I was so surprised this afternoon, when I happened to go
down to the door, to see Mr. Peters, the ice gentleman
that was on the ship, with his ice cart delivering ice
into the basement. I knew that he delivered ice in this
part of the city because he said so, and I think he had
mentioned this street, and two or three times I thought
I had seen him from the window. But it did seem surprising
to happen to go down to the door (I forget what I went
for) at the moment that he was there. He looked very fine
in his big rough suit of overalls. It is not quite like
a military uniform, but I think it looks better. Mr.
Peters knew me at once. "Good afternoon, Miss Hohen," he
said (that is the name, as I think I said, that we have
here), "how are all the folks?"

So we talked for quite a little time, and I told him
about Uncle trying to get work and how hard it was and
how at last he had got work, or at least had gone out to
get it, as a painter. Mr. Peters said that that was fine.
He said that painters do well here: he has a lot of
friends who are painters and they get all the way from
sixty to seventy-five cents an hour. It seems so odd to
think of them being paid by the hour. I don't think the
court artists at home were paid like that. It will be
very nice if Uncle William can mingle with Mr. Peters's
artist friends. Mr. Peters asked if he might take me out
some Sunday, and I said that I would ask Uncle William
and Uncle Henry and Cousin Ferdinand and Cousin Willie
and if they all consented to come I would go. I hope it
was not a forward thing to do.

I forgot when I was talking of work to say that Uncle
Henry got work the very second day that we were here. He
works down at the docks where the ships are. I think he
supervises the incoming and outgoing of the American
navy. It is called being a stevedore, and no doubt his
being an Admiral helped him to get it. He hopes to get
a certificate presently to be a Barge Master, which will
put him in charge of the canals. But there is a very
difficult examination to go through and Uncle Henry is
working for it at night out of a book. He has to take up
Vulgar Fractions which, of course, none of our High Seas
Command were asked to learn. But Uncle Henry is stooping
to them.

So now, I think, everything will go well.




CHAPTER IV

Uncle's art has failed. It was only yesterday that I was
writing in my memoirs of how cheerful and glad I felt to
think that Uncle William was going to be able to make
his living by art, and now everything is changed again.
All the time that Uncle was out on his visit to the
picture dealers, I was making plans and thinking what we
would do with the money when it came in, so it is very
disappointing to have it all come to nothing.

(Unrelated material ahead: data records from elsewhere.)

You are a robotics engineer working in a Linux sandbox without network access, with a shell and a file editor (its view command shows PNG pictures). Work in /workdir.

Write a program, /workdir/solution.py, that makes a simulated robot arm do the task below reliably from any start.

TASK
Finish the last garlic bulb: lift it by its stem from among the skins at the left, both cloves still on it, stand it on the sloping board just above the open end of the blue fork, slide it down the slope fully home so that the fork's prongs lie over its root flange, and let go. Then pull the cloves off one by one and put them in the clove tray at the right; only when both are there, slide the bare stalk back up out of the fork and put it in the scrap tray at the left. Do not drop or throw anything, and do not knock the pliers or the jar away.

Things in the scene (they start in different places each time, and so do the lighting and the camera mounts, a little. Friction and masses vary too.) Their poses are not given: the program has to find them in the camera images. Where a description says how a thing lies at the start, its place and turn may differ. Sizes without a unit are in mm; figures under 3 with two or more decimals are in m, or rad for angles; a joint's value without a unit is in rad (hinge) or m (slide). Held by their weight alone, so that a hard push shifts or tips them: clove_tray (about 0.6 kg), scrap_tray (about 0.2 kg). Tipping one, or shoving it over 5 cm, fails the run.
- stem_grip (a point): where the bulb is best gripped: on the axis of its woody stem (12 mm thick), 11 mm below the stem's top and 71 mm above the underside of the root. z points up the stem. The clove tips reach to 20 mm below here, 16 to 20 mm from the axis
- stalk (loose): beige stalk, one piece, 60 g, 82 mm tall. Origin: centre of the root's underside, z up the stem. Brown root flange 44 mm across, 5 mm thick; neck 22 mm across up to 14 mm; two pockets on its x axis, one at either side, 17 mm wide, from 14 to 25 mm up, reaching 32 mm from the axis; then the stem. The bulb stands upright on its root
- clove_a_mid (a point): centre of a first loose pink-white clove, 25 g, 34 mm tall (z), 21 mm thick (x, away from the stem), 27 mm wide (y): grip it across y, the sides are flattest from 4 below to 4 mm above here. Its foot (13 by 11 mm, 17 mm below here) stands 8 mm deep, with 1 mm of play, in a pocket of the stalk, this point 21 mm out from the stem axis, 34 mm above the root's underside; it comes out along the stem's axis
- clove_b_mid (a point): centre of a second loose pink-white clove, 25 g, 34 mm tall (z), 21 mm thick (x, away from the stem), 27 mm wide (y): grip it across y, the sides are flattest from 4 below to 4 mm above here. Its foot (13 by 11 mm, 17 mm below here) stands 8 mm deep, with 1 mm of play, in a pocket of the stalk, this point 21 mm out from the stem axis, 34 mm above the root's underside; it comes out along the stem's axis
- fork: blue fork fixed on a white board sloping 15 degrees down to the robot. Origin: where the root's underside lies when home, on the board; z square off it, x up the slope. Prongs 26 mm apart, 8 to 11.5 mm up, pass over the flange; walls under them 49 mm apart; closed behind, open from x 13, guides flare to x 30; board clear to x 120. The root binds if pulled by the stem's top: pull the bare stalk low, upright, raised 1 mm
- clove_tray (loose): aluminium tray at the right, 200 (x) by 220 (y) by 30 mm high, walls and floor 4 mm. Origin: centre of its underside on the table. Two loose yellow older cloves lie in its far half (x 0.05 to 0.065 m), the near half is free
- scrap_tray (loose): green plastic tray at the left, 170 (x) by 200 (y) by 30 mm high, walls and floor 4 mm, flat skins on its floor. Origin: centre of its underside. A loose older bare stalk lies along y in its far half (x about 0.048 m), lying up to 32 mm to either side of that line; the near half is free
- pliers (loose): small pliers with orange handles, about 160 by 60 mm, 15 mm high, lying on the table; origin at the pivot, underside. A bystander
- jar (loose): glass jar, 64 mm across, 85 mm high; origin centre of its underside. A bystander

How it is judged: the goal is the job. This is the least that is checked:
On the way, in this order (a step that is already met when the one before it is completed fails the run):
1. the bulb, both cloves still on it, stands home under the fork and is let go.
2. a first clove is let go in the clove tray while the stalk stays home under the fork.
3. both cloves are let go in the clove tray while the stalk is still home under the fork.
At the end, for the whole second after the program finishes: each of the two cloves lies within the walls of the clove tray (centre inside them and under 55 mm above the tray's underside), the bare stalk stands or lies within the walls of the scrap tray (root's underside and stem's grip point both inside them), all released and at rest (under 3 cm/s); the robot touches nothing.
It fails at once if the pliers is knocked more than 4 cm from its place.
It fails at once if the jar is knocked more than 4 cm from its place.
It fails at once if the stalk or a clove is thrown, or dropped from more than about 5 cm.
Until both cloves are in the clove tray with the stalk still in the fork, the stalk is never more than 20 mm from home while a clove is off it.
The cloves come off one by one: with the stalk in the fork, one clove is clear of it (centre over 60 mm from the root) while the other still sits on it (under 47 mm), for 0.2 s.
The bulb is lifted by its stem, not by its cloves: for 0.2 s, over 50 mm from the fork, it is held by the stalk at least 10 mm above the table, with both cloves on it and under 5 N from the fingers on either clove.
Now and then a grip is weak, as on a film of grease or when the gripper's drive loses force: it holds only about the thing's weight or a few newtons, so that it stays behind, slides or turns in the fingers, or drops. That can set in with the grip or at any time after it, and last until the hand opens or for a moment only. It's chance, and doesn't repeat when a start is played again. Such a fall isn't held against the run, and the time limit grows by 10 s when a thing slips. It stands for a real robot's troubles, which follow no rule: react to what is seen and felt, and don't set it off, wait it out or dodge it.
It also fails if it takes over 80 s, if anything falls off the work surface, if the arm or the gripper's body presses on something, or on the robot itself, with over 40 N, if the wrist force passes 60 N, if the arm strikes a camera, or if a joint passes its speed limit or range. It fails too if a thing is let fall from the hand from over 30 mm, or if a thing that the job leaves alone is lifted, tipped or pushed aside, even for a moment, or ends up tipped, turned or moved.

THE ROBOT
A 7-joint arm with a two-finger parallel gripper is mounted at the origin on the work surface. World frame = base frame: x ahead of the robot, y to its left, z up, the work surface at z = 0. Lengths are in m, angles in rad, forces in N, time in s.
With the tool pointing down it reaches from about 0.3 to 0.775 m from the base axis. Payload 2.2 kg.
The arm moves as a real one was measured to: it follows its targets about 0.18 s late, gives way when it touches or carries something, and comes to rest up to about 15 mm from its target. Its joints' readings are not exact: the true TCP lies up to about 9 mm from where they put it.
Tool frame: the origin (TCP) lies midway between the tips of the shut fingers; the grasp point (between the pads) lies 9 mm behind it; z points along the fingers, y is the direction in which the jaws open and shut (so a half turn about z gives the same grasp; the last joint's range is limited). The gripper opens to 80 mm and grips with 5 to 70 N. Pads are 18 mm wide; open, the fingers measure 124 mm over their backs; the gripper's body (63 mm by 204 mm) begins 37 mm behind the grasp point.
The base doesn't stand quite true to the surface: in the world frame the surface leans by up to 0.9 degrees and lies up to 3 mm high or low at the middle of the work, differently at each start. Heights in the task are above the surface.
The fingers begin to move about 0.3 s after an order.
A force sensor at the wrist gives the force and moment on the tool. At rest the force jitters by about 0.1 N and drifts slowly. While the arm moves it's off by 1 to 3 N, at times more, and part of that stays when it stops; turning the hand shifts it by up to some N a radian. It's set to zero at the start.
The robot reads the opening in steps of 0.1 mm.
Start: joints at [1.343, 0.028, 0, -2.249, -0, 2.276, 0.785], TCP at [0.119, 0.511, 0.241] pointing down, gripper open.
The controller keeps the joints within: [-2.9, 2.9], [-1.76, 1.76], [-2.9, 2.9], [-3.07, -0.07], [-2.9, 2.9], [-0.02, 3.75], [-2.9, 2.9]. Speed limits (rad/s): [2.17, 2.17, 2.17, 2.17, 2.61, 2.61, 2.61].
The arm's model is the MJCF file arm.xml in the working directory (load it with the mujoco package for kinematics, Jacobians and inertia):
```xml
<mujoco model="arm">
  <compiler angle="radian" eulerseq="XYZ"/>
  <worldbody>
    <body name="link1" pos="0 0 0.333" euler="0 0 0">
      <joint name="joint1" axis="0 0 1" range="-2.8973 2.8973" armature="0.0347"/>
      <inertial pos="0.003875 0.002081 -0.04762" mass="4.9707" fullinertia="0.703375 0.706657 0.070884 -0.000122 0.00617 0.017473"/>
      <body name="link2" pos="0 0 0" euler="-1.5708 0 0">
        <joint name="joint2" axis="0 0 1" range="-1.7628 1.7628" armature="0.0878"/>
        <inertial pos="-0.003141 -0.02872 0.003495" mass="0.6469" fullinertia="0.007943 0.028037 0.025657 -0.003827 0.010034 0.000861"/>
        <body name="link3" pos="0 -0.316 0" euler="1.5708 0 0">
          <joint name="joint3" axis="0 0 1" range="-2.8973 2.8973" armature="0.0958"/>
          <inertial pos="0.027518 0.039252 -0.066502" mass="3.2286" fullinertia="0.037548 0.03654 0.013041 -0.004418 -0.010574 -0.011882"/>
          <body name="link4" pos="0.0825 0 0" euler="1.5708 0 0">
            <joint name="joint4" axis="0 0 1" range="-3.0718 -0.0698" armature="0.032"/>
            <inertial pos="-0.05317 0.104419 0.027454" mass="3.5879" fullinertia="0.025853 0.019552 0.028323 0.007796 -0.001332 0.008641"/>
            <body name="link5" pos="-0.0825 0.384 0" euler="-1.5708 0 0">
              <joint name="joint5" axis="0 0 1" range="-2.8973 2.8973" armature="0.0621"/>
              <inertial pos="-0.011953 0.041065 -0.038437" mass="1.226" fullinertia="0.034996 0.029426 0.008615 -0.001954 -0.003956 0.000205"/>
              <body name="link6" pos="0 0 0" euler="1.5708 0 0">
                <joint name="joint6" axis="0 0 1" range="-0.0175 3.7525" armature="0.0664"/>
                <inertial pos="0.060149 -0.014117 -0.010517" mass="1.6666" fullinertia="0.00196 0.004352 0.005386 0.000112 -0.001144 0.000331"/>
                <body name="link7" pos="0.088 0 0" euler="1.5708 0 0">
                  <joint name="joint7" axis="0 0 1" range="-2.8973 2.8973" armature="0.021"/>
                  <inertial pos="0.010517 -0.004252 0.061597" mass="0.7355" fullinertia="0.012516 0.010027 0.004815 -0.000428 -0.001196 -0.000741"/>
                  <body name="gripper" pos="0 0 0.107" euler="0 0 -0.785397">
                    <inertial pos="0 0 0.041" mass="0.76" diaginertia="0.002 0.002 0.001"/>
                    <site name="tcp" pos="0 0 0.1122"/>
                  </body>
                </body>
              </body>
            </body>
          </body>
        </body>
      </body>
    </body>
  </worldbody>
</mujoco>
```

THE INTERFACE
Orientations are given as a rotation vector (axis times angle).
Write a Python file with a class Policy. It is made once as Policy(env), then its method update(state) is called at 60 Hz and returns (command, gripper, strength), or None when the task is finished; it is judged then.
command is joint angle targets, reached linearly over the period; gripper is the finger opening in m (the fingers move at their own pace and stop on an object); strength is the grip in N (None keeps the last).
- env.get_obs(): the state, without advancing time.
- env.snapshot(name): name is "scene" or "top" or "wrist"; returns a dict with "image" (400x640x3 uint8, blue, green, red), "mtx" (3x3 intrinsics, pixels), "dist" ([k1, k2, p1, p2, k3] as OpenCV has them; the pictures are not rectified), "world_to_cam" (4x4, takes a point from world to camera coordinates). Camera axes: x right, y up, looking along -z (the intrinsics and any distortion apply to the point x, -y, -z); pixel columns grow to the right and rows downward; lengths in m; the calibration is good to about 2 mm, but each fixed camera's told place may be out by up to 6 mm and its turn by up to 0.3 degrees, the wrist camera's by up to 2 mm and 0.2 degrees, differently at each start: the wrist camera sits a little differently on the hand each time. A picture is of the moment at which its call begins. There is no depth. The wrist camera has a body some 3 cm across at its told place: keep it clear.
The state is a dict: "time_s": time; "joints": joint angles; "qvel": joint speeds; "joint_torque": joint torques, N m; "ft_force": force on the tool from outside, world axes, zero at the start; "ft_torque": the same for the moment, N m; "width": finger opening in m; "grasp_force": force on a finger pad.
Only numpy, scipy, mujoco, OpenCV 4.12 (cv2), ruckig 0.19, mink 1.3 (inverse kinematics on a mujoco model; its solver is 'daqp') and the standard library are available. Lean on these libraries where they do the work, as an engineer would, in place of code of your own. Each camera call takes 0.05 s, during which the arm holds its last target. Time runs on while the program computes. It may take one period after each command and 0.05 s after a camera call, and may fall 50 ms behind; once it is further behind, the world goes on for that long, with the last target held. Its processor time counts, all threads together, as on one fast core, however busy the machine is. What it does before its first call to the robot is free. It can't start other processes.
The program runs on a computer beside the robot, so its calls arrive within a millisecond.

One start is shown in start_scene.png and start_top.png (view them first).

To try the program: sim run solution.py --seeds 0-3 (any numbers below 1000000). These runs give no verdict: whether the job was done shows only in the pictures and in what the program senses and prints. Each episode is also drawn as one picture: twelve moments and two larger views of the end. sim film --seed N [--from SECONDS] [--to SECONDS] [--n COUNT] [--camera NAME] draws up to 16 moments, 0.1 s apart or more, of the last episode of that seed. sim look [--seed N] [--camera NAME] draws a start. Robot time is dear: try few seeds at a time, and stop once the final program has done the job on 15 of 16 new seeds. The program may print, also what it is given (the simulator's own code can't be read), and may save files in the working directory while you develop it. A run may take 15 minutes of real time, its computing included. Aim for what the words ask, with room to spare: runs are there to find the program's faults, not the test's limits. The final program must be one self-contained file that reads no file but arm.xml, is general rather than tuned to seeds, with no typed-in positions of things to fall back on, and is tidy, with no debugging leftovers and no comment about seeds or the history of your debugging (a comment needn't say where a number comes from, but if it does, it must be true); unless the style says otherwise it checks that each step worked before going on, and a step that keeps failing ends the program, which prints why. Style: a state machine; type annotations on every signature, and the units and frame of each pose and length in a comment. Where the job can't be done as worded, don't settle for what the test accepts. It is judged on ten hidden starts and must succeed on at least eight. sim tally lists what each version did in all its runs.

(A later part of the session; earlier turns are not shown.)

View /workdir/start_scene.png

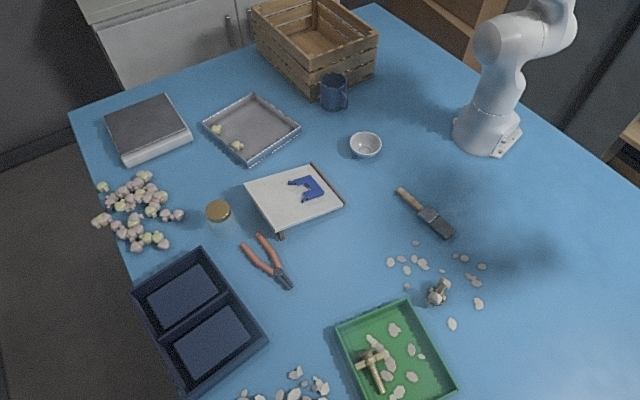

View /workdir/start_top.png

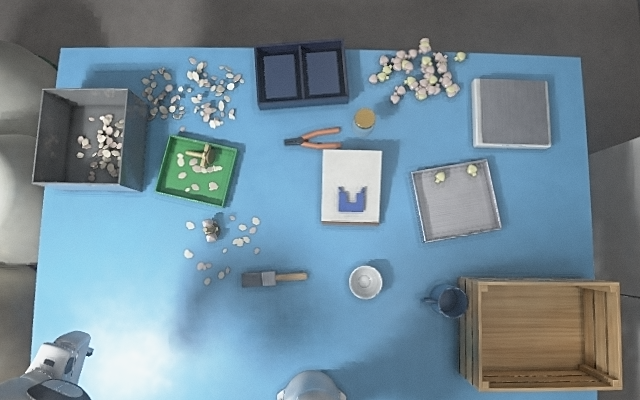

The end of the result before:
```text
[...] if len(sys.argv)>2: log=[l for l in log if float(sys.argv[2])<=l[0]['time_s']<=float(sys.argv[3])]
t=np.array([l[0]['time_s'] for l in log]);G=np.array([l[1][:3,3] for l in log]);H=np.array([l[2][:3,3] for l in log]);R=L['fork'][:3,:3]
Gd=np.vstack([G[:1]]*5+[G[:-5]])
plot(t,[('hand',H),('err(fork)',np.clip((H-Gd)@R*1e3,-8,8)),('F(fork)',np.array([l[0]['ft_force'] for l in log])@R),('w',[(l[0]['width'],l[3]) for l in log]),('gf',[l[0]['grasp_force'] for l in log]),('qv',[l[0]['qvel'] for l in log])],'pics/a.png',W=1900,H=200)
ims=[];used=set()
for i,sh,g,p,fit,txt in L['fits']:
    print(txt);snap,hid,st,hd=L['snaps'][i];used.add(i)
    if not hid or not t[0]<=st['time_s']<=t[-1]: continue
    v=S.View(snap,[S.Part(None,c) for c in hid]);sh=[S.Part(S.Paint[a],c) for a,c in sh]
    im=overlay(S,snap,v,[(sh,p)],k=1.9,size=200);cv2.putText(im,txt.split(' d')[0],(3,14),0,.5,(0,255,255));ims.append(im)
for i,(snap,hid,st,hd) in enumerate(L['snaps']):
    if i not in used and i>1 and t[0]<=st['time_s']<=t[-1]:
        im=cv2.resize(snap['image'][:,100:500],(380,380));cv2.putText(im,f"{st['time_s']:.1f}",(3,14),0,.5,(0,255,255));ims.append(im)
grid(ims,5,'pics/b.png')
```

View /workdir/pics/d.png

I don't
know just what happened because Uncle William never gives
any details of things. His mind moves too rapidly for
that. But he came home with his pictures still under his
arm in a perfect fury and raged up and down his room,
using very dreadful language.

But after a little while when he grew calmer he explained
to me that the Americans are merely swineheads and that
art, especially art such as his, is wasted on them. Uncle
says that he has no wish to speak harshly of the Americans,
but they are pig-dogs. He bears them no ill-will, he
says, for what they have done and his heart is free of
any spirit of vengeance, but he wishes he had his heel
on their necks for about half a minute. He said this with
such a strange dreadful snarl that for the moment his
face seemed quite changed. But presently when he recovered
himself he got quite cheerful again, and said that it
was perhaps unseemly in him, as the guest of the American
people, to say anything against them. It is strange how
Uncle always refers to himself as the guest of the American
people. Living in this poor place, in these cheap
surroundings, it seems so odd. Often at our meals in the
noisy dining-room down in the basement, in the speeches
that he makes to the boarders, he talks of himself as
the guest of America and he says, "What does America ask
in return? Nothing." I can see that Mrs. O'Halloran, the
landlady, doesn't like this, because we have not paid
her anything for quite a long time, and she has spoken
to me about it in the corridor several times.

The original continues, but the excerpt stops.